Detection of Antibodies to a Recombinant gag Protein Derived from Human Endogenous Retrovirus Clone 4-1 in Autoimmune Diseases

To investigate whether human endogenous retroviruses (HERV) contribute to autoimmune diseases, we prepared a recombinant p30 ^gag protein derived from clone 4-1 of the HERV family, using a baculovirus-vector system.

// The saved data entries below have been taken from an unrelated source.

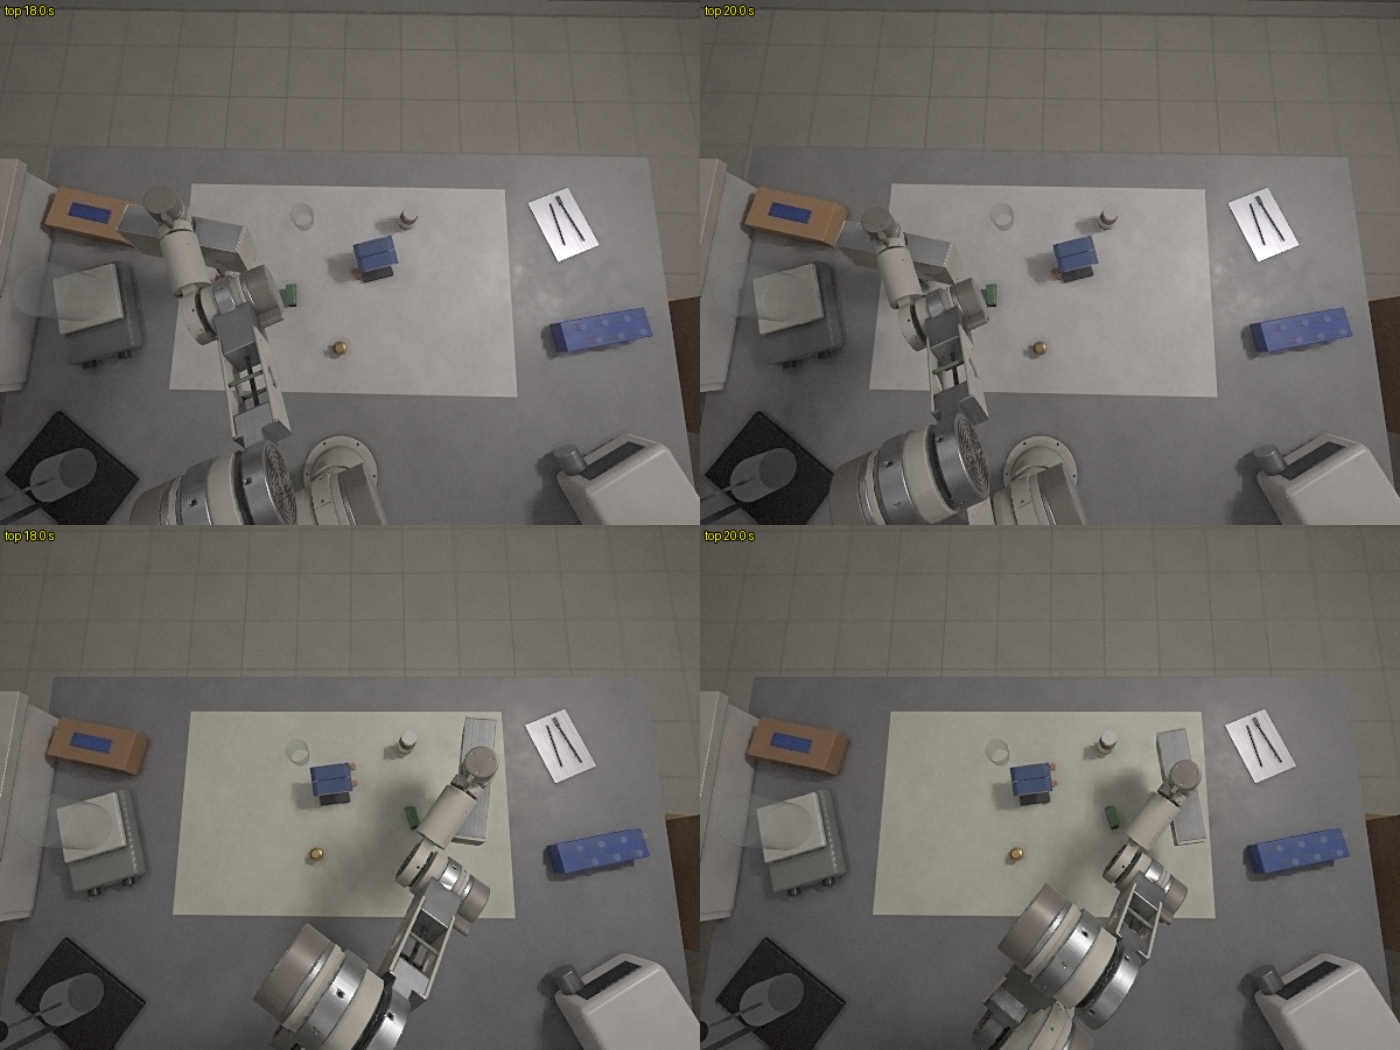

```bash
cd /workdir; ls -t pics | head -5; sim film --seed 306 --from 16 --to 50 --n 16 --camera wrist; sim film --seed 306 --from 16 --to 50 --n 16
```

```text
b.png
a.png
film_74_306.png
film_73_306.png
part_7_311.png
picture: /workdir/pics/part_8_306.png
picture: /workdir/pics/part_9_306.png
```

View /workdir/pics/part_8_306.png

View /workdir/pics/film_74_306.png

This p30 ^gag protein (CA41B) was approximately 30 kDa, as expected, and reacted with antibodies for p30 ^gag purified from both murine and feline leukemia virus. This result suggested that the antigenic determinant for p30 ^gag was well conserved in CA41B. Analysis of serum antibodies to p30 ^gag in patients with autoimmune diseases was done by Western blotting. CA41B detected anti-p30 ^gag antibodies in 48.3% of systemic lupus erythematosus (SLE) patients, 35.0% of Sjögren's syndrome (SS) patients, and 33.3% of mixed connective tissue disease (MCTD) patients, whereas no anti-p30 ^gag antibodies were found in healthy subjects. This suggested that HERV p30 ^gag or other retroviral p30 ^gag proteins possessing the same antigenic determinant as CA41B may play a role in these diseases. Although detection of antibodies to HERV p30 ^gag in autoimmune diseases is indirect evidence that HERV proteins are involved, this study showed that patients with autoimmune diseases have antibodies to HERV p30 ^gag using a recombinant HERV protein rather than synthetic peptides based on HERV or retroviral proteins of other species.